Pour répondre à cette question, posée dans un article publié dans l’édition du Monde du 7 mars 2011, « Eduquer au XXIème siècle », l’académicien Michel Serres ne nous livre aucune donnée statistique de nature sociologique. En tant que philosophe, c’est un portrait du « nouvel écolier » qu’il propose à ses lecteurs, en comparaison directe avec celui du siècle précédent dont il est issu.
D’après Michel Serres, les élèves français du XXIème siècle sont des enfants principalement désirés, à l’espérance de vie accrue, n’ayant jamais connu la guerre et peu confrontés à la douleur.

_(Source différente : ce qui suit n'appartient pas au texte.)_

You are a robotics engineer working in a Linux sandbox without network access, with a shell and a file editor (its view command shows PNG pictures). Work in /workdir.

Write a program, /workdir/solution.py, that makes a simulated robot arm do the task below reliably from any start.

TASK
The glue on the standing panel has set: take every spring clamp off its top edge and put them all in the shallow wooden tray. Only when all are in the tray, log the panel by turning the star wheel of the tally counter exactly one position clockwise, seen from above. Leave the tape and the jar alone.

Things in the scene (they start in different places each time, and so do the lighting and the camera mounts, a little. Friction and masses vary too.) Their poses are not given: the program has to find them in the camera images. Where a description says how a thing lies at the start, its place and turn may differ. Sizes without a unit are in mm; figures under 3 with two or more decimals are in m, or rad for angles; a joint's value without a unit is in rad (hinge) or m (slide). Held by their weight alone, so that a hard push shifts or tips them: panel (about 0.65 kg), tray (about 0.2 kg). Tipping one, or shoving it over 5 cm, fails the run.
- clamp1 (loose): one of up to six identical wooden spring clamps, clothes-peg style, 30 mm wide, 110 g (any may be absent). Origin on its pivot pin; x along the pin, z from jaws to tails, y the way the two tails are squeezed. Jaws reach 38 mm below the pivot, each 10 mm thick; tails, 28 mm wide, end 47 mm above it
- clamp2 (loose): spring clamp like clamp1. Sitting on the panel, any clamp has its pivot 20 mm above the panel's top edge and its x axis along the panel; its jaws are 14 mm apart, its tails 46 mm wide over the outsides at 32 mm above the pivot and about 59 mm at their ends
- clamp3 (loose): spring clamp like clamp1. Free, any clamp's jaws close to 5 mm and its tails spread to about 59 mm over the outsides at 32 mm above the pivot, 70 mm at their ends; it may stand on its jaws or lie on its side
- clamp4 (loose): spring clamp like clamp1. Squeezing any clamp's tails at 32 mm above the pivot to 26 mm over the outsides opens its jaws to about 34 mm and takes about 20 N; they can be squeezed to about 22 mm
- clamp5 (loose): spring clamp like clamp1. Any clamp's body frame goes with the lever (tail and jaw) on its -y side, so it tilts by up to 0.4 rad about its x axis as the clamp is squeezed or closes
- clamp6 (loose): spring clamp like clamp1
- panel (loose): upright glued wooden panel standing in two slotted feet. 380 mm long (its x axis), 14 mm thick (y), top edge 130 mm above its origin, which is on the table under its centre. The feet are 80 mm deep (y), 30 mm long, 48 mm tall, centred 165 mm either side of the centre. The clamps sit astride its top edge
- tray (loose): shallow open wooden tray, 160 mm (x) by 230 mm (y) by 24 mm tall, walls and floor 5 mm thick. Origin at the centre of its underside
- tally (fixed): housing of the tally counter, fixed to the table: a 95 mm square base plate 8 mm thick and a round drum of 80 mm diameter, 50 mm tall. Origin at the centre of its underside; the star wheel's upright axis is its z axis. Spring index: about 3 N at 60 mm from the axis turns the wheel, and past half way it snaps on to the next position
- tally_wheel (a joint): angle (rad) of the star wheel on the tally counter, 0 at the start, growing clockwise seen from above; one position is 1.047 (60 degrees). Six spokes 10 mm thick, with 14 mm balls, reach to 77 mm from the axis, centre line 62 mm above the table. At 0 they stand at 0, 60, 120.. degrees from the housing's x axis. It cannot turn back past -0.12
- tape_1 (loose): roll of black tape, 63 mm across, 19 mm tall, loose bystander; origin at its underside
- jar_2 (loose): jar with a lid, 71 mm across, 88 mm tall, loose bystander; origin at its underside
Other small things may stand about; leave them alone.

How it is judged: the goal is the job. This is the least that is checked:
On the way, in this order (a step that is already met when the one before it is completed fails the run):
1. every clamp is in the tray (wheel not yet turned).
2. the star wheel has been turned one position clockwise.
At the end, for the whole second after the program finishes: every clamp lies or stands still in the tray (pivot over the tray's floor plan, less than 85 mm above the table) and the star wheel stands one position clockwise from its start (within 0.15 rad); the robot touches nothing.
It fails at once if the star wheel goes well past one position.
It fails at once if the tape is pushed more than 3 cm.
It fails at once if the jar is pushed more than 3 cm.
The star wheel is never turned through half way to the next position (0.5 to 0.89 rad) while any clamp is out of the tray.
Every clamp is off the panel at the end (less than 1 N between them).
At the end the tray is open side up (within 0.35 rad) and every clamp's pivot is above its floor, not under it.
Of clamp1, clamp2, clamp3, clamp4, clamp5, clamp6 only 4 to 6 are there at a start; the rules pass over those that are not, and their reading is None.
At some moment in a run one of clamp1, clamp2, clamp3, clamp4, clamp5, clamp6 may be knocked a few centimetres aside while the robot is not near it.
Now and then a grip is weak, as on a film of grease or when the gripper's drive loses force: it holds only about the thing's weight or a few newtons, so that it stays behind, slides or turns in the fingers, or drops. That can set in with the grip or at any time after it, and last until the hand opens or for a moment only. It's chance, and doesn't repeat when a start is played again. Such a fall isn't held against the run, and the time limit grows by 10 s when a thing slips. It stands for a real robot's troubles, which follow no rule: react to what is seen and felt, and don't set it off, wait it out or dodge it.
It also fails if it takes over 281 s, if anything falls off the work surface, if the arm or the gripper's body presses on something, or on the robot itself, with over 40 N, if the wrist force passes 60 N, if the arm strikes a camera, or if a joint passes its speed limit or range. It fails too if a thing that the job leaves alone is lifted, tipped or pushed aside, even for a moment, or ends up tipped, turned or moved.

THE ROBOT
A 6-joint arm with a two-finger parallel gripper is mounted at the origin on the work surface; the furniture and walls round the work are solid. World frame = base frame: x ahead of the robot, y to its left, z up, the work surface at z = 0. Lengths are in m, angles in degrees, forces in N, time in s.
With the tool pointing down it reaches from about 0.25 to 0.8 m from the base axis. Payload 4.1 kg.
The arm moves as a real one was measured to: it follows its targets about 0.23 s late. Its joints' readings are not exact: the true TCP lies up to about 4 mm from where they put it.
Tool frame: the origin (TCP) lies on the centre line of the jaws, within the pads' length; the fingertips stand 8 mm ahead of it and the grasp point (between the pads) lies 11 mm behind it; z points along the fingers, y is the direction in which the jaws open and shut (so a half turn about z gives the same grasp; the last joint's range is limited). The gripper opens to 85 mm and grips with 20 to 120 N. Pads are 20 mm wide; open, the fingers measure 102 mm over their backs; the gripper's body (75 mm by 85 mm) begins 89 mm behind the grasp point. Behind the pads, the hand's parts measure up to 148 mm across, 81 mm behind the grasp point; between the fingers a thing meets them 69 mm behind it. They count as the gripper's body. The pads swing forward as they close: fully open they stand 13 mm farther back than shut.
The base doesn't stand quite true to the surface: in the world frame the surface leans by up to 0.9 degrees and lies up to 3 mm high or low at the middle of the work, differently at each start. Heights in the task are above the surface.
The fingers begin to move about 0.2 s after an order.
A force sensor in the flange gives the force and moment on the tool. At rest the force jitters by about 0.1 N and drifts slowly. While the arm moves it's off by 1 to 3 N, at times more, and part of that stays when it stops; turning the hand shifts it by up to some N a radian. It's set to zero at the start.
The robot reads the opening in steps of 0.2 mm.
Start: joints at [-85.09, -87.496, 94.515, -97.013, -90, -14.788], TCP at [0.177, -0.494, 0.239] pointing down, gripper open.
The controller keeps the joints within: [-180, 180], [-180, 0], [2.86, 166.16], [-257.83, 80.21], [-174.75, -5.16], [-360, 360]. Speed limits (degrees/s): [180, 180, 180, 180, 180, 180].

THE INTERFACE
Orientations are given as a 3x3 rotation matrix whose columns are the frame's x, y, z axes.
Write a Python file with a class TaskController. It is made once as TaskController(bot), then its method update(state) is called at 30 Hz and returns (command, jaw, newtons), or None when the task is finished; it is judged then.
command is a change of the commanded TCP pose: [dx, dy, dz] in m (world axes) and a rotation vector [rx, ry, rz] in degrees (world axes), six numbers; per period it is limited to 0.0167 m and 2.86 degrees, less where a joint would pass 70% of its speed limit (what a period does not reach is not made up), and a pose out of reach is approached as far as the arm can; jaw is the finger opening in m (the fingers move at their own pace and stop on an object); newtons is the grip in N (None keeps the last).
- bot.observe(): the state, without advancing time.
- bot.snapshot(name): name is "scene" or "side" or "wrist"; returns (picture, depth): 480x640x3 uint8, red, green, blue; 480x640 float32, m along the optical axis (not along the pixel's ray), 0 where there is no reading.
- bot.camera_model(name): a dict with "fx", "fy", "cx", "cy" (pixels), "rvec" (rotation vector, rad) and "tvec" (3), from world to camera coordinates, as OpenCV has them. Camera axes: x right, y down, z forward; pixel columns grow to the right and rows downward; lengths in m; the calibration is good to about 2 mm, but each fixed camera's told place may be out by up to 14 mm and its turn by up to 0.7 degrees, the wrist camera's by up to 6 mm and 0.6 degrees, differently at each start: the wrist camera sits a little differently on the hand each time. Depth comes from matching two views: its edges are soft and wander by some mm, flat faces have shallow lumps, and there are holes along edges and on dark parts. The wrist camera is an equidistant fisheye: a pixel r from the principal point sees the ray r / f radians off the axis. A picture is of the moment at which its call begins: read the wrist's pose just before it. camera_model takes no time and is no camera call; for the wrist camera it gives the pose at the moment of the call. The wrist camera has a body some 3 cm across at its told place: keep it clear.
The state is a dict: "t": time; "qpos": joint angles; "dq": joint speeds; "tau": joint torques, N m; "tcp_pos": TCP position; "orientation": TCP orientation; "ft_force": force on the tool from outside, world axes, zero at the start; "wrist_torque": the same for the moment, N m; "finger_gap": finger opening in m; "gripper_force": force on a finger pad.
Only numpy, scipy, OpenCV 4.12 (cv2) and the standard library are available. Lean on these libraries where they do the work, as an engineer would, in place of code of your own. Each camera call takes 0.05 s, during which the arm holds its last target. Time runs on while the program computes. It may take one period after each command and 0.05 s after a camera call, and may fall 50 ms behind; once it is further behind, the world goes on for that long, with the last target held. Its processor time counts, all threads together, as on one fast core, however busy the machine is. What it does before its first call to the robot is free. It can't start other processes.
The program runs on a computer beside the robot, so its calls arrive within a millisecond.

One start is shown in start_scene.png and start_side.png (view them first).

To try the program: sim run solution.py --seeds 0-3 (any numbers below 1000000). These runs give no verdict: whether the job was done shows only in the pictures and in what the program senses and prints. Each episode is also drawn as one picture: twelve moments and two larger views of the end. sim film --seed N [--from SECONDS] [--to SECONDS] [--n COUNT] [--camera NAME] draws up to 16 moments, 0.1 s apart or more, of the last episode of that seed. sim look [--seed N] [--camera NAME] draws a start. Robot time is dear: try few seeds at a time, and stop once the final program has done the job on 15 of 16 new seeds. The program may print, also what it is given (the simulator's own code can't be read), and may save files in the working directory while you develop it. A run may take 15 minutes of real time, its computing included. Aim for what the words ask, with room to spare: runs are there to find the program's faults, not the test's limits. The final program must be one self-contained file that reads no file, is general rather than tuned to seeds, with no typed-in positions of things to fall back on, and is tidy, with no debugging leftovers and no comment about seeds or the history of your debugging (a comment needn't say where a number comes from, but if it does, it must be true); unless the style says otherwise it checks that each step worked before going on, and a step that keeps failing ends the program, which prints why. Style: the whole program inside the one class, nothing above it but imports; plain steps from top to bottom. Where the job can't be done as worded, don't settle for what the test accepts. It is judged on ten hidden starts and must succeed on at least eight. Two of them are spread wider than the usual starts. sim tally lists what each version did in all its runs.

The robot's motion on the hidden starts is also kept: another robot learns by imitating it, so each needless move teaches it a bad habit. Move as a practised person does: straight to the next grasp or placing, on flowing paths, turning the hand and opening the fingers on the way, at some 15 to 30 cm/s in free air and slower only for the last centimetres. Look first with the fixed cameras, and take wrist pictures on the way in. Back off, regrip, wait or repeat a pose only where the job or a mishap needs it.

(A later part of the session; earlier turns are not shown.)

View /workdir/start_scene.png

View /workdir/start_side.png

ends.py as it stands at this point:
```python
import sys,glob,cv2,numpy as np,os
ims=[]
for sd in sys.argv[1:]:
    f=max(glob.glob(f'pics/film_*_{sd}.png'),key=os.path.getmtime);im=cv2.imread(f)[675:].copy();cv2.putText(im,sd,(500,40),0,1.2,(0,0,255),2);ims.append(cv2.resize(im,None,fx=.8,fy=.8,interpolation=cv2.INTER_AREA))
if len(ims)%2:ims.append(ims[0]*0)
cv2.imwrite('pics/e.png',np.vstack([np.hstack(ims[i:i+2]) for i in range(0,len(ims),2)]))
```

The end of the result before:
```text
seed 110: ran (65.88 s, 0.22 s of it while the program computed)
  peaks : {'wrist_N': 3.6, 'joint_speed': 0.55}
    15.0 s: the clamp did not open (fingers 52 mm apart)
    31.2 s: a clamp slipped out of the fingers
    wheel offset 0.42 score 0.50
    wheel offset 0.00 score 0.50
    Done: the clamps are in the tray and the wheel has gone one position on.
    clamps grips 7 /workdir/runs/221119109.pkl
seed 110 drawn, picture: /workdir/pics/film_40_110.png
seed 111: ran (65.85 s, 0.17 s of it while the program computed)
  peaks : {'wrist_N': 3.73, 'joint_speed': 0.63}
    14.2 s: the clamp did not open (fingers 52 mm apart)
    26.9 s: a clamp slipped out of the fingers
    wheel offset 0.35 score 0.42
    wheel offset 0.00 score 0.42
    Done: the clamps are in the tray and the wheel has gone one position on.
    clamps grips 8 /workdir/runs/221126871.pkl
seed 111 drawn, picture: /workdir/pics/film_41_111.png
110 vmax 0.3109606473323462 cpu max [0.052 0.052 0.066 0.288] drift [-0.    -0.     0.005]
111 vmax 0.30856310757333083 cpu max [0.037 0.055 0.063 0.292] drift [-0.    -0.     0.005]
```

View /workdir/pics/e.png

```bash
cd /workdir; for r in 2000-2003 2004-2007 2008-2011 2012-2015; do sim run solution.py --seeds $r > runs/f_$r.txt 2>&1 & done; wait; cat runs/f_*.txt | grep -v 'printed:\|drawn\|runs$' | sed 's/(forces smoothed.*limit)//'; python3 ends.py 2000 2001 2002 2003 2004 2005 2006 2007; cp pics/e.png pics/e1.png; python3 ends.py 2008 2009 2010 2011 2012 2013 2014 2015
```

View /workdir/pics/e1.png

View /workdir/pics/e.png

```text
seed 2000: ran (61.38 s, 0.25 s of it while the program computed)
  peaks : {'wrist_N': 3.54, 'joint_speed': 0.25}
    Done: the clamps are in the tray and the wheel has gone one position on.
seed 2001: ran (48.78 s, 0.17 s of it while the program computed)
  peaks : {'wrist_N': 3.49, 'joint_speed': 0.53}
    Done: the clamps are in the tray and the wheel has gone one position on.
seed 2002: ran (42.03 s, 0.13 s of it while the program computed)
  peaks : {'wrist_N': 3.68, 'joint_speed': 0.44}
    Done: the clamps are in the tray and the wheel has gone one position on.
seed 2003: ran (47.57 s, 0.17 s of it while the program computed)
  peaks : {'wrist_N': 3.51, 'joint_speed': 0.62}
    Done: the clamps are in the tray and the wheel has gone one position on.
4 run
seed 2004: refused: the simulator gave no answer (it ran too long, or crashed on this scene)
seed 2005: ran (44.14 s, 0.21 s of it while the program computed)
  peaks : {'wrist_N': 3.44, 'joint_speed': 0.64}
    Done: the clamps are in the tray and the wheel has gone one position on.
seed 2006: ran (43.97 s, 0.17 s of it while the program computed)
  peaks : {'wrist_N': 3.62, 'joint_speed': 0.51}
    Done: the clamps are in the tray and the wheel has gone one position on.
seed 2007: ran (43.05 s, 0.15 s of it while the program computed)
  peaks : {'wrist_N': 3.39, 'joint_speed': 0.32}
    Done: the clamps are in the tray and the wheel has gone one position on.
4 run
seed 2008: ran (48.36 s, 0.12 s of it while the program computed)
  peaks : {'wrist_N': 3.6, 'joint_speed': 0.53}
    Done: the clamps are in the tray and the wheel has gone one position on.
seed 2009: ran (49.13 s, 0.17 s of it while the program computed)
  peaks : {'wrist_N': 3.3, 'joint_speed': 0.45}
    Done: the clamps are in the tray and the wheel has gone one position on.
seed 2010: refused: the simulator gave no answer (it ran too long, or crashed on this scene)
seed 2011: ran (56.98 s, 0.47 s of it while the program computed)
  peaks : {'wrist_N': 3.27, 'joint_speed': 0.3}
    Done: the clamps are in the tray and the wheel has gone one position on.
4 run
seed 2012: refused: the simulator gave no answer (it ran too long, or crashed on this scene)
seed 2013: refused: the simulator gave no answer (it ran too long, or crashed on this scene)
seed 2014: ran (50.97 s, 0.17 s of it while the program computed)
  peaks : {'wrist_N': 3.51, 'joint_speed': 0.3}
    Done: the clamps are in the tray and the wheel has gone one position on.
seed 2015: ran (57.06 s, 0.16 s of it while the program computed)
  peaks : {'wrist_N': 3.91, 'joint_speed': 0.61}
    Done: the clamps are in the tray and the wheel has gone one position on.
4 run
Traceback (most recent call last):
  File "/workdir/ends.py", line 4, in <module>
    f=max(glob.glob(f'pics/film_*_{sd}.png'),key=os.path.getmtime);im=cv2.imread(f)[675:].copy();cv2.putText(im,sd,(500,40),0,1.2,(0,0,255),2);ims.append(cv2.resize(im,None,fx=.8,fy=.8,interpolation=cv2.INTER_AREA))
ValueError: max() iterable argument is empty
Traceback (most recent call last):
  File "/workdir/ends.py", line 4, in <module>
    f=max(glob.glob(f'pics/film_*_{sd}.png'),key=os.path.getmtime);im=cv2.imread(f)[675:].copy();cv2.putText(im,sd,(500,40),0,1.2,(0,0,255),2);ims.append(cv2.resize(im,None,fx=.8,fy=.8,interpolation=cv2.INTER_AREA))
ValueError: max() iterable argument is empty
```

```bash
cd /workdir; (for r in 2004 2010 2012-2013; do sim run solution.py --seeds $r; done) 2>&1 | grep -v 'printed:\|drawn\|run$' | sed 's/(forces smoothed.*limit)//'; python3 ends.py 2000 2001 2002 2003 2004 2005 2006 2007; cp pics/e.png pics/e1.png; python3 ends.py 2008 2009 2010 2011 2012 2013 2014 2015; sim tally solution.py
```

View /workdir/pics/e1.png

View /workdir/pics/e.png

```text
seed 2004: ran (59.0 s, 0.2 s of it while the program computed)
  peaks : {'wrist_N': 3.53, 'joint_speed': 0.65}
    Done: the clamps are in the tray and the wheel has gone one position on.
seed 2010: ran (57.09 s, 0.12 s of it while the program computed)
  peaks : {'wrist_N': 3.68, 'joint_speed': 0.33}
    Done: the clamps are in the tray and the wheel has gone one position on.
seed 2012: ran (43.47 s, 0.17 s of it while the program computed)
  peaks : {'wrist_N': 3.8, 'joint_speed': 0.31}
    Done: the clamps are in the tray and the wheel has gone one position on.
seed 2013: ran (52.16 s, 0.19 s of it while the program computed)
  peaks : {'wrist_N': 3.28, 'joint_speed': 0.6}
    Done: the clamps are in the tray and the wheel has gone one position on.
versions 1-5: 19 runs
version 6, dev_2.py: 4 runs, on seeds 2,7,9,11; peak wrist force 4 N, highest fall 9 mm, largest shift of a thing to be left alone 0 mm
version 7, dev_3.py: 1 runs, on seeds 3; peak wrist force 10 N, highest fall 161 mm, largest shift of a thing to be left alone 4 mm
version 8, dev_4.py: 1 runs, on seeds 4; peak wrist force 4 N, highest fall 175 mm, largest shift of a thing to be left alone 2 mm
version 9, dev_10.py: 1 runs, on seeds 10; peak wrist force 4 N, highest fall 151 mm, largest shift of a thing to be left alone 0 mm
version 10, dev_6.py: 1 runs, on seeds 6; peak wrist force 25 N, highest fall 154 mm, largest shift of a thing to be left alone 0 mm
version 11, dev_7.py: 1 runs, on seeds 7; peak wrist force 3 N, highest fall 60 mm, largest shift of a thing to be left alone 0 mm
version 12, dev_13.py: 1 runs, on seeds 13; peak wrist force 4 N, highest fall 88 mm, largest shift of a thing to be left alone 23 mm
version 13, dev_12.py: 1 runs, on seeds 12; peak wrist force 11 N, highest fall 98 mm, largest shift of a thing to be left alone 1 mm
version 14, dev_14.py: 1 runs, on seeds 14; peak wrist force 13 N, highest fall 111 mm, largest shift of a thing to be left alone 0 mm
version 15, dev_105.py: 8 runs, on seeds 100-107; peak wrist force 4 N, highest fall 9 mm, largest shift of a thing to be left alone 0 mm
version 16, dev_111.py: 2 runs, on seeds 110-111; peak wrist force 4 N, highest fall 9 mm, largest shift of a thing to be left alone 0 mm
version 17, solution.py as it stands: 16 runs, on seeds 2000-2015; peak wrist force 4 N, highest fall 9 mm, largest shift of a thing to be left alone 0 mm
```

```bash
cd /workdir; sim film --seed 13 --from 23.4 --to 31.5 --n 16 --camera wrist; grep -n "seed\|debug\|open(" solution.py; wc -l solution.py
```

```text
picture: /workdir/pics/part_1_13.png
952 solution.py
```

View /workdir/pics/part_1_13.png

Citadins baignant dans le multiculturalisme, « ils ne parlent plus la même langue » que leurs aînés, comme viendrait l’illustrer, aux yeux du philosophe, l’ajout de 30000 mots entre la nouvelle publication du dictionnaire de référence de l’Académie française et la précédente, contre 4000 à 5000 aux siècles précédents.
Leur rapport au temps, à l’espace et au savoir s’avère également bouleversé, puisque « par téléphone cellulaire, ils accèdent à toute personne ; par GPS, à tout lieu ; par la Toile, à tout savoir ».
« Ils sont formatés par les médias, diffusés par des adultes qui ont méticuleusement détruit leur faculté d’attention en réduisant la durée des images à sept secondes et le temps des réponses aux questions à quinze secondes, chiffres officiels. »
Confronté à toutes ces « mutations », l’enseignement devra donc, selon Michel Serres, évoluer « hors des cadres désuets qui formatent encore nos conduites » :
« De même que la pédagogie fut inventée par les Grecs, au moment de l’invention et de la propagation de l’écriture ; de même qu’elle se transforma quand émergea l’imprimerie ; de même, la pédagogie change[ra] totalement avec les nouvelles technologies ».
Selon quelles modalités ? Le philosophe déplore de rester sans réponse à cette nouvelle question posée, mais reconnaît cependant à cette dernière le mérite d’ouvrir sur ce qu’il appelle… « d’inimaginables nouveautés ».